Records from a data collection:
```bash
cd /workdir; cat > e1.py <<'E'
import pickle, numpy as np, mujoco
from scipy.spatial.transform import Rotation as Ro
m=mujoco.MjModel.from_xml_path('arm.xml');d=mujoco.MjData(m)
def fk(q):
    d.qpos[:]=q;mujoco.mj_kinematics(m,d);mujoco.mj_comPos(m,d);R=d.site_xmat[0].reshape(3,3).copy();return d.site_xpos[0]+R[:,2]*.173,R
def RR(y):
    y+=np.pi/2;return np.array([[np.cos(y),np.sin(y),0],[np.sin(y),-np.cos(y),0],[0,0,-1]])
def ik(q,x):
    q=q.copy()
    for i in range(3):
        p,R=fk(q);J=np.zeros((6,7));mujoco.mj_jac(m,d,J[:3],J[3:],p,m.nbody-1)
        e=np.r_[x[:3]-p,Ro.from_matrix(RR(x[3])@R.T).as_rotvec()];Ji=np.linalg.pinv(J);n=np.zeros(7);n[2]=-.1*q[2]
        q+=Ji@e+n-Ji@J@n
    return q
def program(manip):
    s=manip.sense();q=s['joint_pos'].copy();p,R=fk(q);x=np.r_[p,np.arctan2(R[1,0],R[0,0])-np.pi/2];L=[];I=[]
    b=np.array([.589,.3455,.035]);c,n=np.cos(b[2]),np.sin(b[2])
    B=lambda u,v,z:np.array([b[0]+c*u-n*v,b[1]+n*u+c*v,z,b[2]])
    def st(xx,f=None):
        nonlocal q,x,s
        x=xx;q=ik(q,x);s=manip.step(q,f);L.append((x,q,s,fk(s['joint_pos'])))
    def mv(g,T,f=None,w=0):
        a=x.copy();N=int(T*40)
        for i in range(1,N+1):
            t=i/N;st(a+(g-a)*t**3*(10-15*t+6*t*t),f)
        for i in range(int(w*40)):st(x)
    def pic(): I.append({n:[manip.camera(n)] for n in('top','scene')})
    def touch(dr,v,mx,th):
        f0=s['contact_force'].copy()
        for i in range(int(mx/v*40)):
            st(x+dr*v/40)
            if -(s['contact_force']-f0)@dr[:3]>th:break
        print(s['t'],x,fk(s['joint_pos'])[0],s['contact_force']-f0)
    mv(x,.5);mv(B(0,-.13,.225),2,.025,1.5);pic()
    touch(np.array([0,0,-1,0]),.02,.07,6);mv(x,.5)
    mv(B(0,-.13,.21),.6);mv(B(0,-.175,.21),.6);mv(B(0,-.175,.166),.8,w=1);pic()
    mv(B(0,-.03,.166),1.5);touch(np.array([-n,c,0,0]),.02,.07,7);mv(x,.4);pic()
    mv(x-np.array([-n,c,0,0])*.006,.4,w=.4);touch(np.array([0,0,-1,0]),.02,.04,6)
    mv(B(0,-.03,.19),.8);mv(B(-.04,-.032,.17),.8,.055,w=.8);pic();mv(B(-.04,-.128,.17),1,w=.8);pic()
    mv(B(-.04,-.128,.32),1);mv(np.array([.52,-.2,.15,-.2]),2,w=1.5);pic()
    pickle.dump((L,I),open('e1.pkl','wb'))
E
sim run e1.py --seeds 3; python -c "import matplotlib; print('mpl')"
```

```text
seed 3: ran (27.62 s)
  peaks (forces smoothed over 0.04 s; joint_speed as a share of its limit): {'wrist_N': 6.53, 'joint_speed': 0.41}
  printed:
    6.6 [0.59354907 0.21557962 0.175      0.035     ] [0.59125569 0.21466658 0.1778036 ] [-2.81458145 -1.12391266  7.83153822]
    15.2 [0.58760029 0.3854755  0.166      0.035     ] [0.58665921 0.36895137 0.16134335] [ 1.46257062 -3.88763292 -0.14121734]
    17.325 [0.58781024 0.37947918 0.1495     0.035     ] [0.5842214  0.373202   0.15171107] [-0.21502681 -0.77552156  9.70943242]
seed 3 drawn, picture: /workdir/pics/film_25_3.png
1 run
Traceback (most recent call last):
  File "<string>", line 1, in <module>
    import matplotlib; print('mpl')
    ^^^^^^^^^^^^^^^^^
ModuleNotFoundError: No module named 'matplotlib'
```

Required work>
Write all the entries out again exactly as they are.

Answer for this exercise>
```bash
cd /workdir; cat > e1.py <<'E'
import pickle, numpy as np, mujoco
from scipy.spatial.transform import Rotation as Ro
m=mujoco.MjModel.from_xml_path('arm.xml');d=mujoco.MjData(m)
def fk(q):
    d.qpos[:]=q;mujoco.mj_kinematics(m,d);mujoco.mj_comPos(m,d);R=d.site_xmat[0].reshape(3,3).copy();return d.site_xpos[0]+R[:,2]*.173,R
def RR(y):
    y+=np.pi/2;return np.array([[np.cos(y),np.sin(y),0],[np.sin(y),-np.cos(y),0],[0,0,-1]])
def ik(q,x):
    q=q.copy()
    for i in range(3):
        p,R=fk(q);J=np.zeros((6,7));mujoco.mj_jac(m,d,J[:3],J[3:],p,m.nbody-1)
        e=np.r_[x[:3]-p,Ro.from_matrix(RR(x[3])@R.T).as_rotvec()];Ji=np.linalg.pinv(J);n=np.zeros(7);n[2]=-.1*q[2]
        q+=Ji@e+n-Ji@J@n
    return q
def program(manip):
    s=manip.sense();q=s['joint_pos'].copy();p,R=fk(q);x=np.r_[p,np.arctan2(R[1,0],R[0,0])-np.pi/2];L=[];I=[]
    b=np.array([.589,.3455,.035]);c,n=np.cos(b[2]),np.sin(b[2])
    B=lambda u,v,z:np.array([b[0]+c*u-n*v,b[1]+n*u+c*v,z,b[2]])
    def st(xx,f=None):
        nonlocal q,x,s
        x=xx;q=ik(q,x);s=manip.step(q,f);L.append((x,q,s,fk(s['joint_pos'])))
    def mv(g,T,f=None,w=0):
        a=x.copy();N=int(T*40)
        for i in range(1,N+1):
            t=i/N;st(a+(g-a)*t**3*(10-15*t+6*t*t),f)
        for i in range(int(w*40)):st(x)
    def pic(): I.append({n:[manip.camera(n)] for n in('top','scene')})
    def touch(dr,v,mx,th):
        f0=s['contact_force'].copy()
        for i in range(int(mx/v*40)):
            st(x+dr*v/40)
            if -(s['contact_force']-f0)@dr[:3]>th:break
        print(s['t'],x,fk(s['joint_pos'])[0],s['contact_force']-f0)
    mv(x,.5);mv(B(0,-.13,.225),2,.025,1.5);pic()
    touch(np.array([0,0,-1,0]),.02,.07,6);mv(x,.5)
    mv(B(0,-.13,.21),.6);mv(B(0,-.175,.21),.6);mv(B(0,-.175,.166),.8,w=1);pic()
    mv(B(0,-.03,.166),1.5);touch(np.array([-n,c,0,0]),.02,.07,7);mv(x,.4);pic()
    mv(x-np.array([-n,c,0,0])*.006,.4,w=.4);touch(np.array([0,0,-1,0]),.02,.04,6)
    mv(B(0,-.03,.19),.8);mv(B(-.04,-.032,.17),.8,.055,w=.8);pic();mv(B(-.04,-.128,.17),1,w=.8);pic()
    mv(B(-.04,-.128,.32),1);mv(np.array([.52,-.2,.15,-.2]),2,w=1.5);pic()
    pickle.dump((L,I),open('e1.pkl','wb'))
E
sim run e1.py --seeds 3; python -c "import matplotlib; print('mpl')"
```

```text
seed 3: ran (27.62 s)
  peaks (forces smoothed over 0.04 s; joint_speed as a share of its limit): {'wrist_N': 6.53, 'joint_speed': 0.41}
  printed:
    6.6 [0.59354907 0.21557962 0.175      0.035     ] [0.59125569 0.21466658 0.1778036 ] [-2.81458145 -1.12391266  7.83153822]
    15.2 [0.58760029 0.3854755  0.166      0.035     ] [0.58665921 0.36895137 0.16134335] [ 1.46257062 -3.88763292 -0.14121734]
    17.325 [0.58781024 0.37947918 0.1495     0.035     ] [0.5842214  0.373202   0.15171107] [-0.21502681 -0.77552156  9.70943242]
seed 3 drawn, picture: /workdir/pics/film_25_3.png
1 run
Traceback (most recent call last):
  File "<string>", line 1, in <module>
    import matplotlib; print('mpl')
    ^^^^^^^^^^^^^^^^^
ModuleNotFoundError: No module named 'matplotlib'
```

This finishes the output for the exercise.